阮知微之前倒没想到他会追来,她以为,他现在沉迷白绮的温柔乡,根本不在意她怎么样。

最初的惊讶过后,阮知微很快冷静下来,来找她又怎么样呢。

阮知微整理好情绪,语气平淡,后退了半步和他保持距离:“不是闹。我是真的要和你分手,你挡路了,麻烦让一下。”

“那教你用这招的人说没说过,要适可而止?不然,只会适得其反。”沈宴的眸光紧紧注视着她。

阮知微帽子、口罩捂得严实,只露出她清透的鹿眼,她的眼睛里是满满的疏离:“我不想和你说太多话,请你让开。”

她眼神里的倔意又出现了,沈宴熟悉她这个样子,她一旦露出那种眼神,就说明她下定了决心。

就像她当初执意要和他在一起,执意要进娱乐圈,而现在,她要执意离开他。

有什么东西变得不受控制起来,那种陌生的情绪再次在他心里生根发芽,破土而出。

沈宴蓦地笑了:“我偏不让开呢?”

说这话时,他唇角是弯起的,眼里却没有笑意。

“你……”阮知微也来了火气,她本来对他心死,连发火都觉得不值得,但他现在这样的语气,再次挑起了阮知微的愤怒。

他当初把她扔在道路上去接机另一个女人,现在却还不让她走,他凭什么,凭什么他想怎么样就怎么样,凭什么这么践踏别人的感情,她就应该被他牵着鼻子走吗。

“你混蛋!”

“我是混蛋,你第一天知道么?”沈宴压根不在意她的火气,他按住她的肩膀,俯下身,语气间隐隐带着威胁意味:“你可以再骂大一点声,让全地铁的人都听到,明天你就能上热搜,连着我一起,以这种方式来公开恋情,你开不开心?”
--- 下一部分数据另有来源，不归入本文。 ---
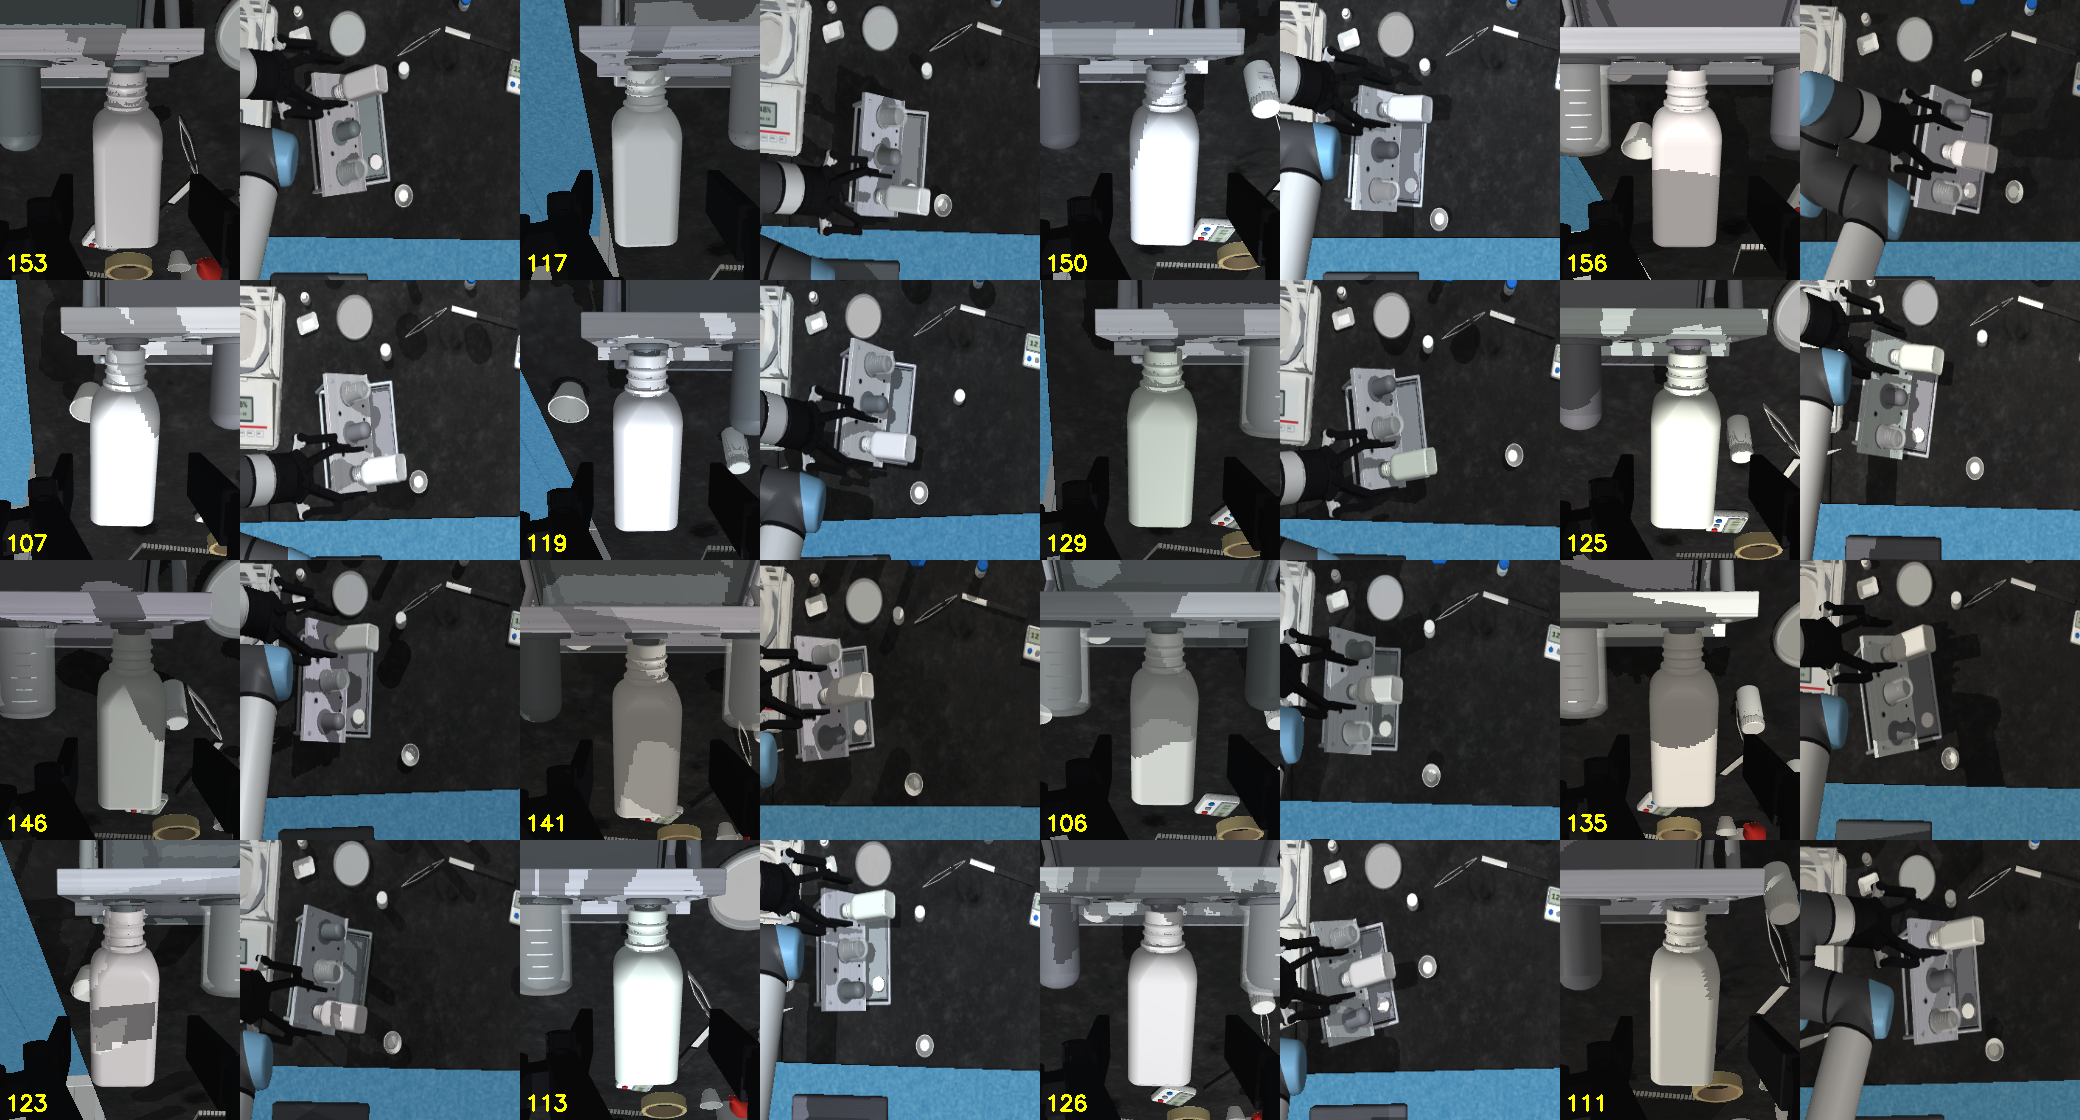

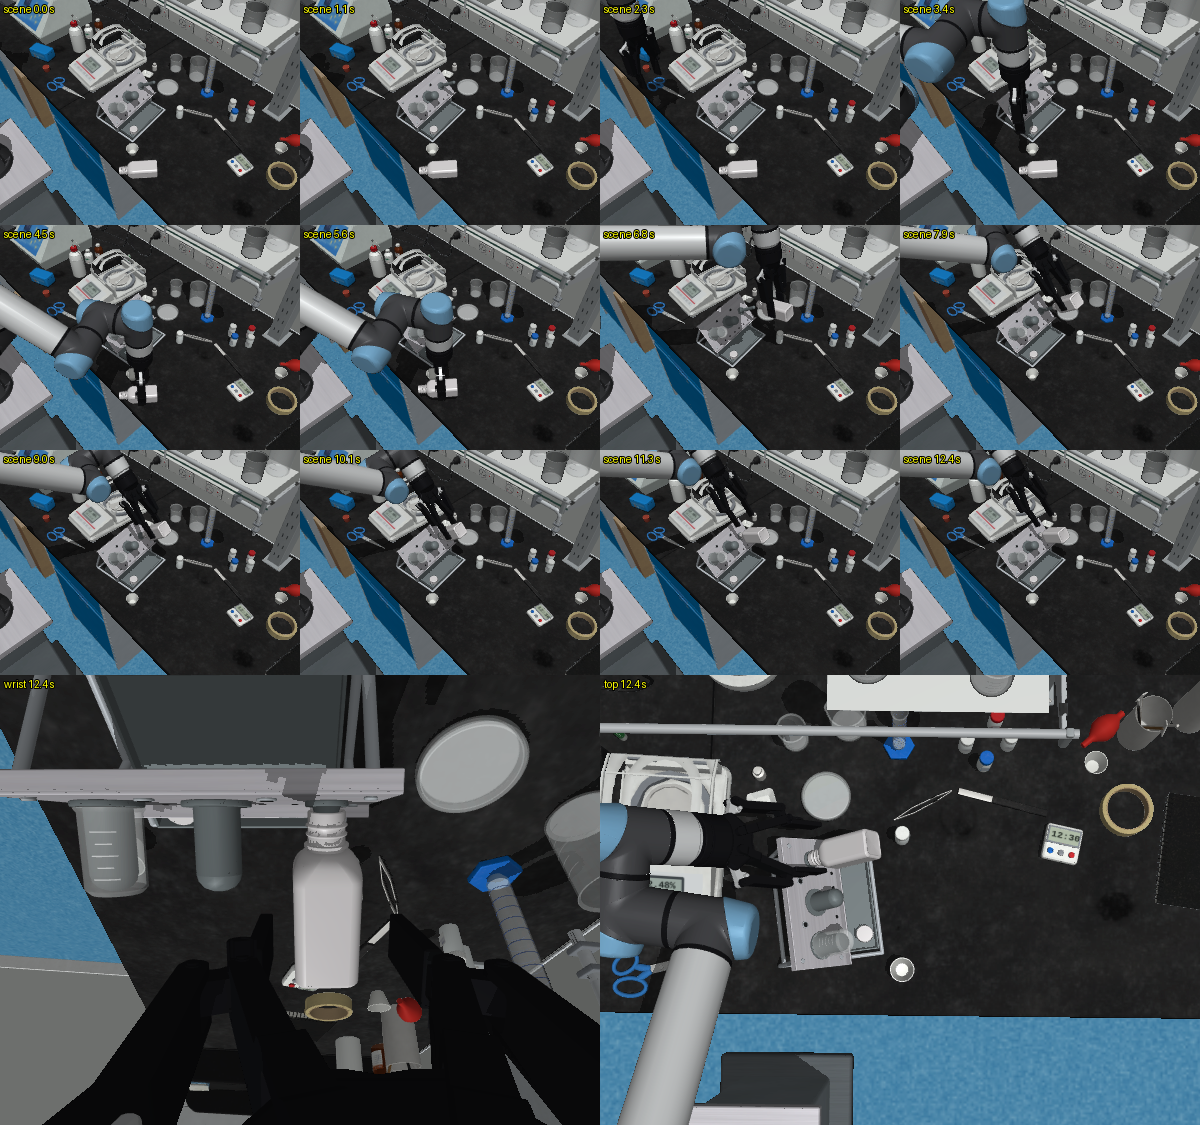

“又或者,”沈宴语气一转:“你这么用分手来闹,就是希望达成这个目标?”

阮知微听到这话,心顿时凉了半截。

她不图他的钱,可原来,在沈宴心里,她和那些趋炎附势的女人没有任何区别。

沈宴说完这句话就有些后悔,看到阮知微的眼神就知道自己又伤到她了,他当然知道阮知微是什么样的人。

但沈宴从不认错。

他直起身,拽住阮知微的手腕往外走,过了之前那个话题:“行了,别在公开场合吵,要吵回去吵。”

阮知微下意识地想挣扎,她刚奋力挣扎了两下,无意间往旁边看的时候,发现很多路人都在拿目光看他们,他们一边看还一边小声地讨论着什么。

地铁里人来人往,他们两个在这里纠缠半天已经引起了很多路人的注意,何况沈宴穿着、样貌都这么高调,有一些年轻的女孩子正对着沈宴的脸犯花痴,拿着手机拍他们。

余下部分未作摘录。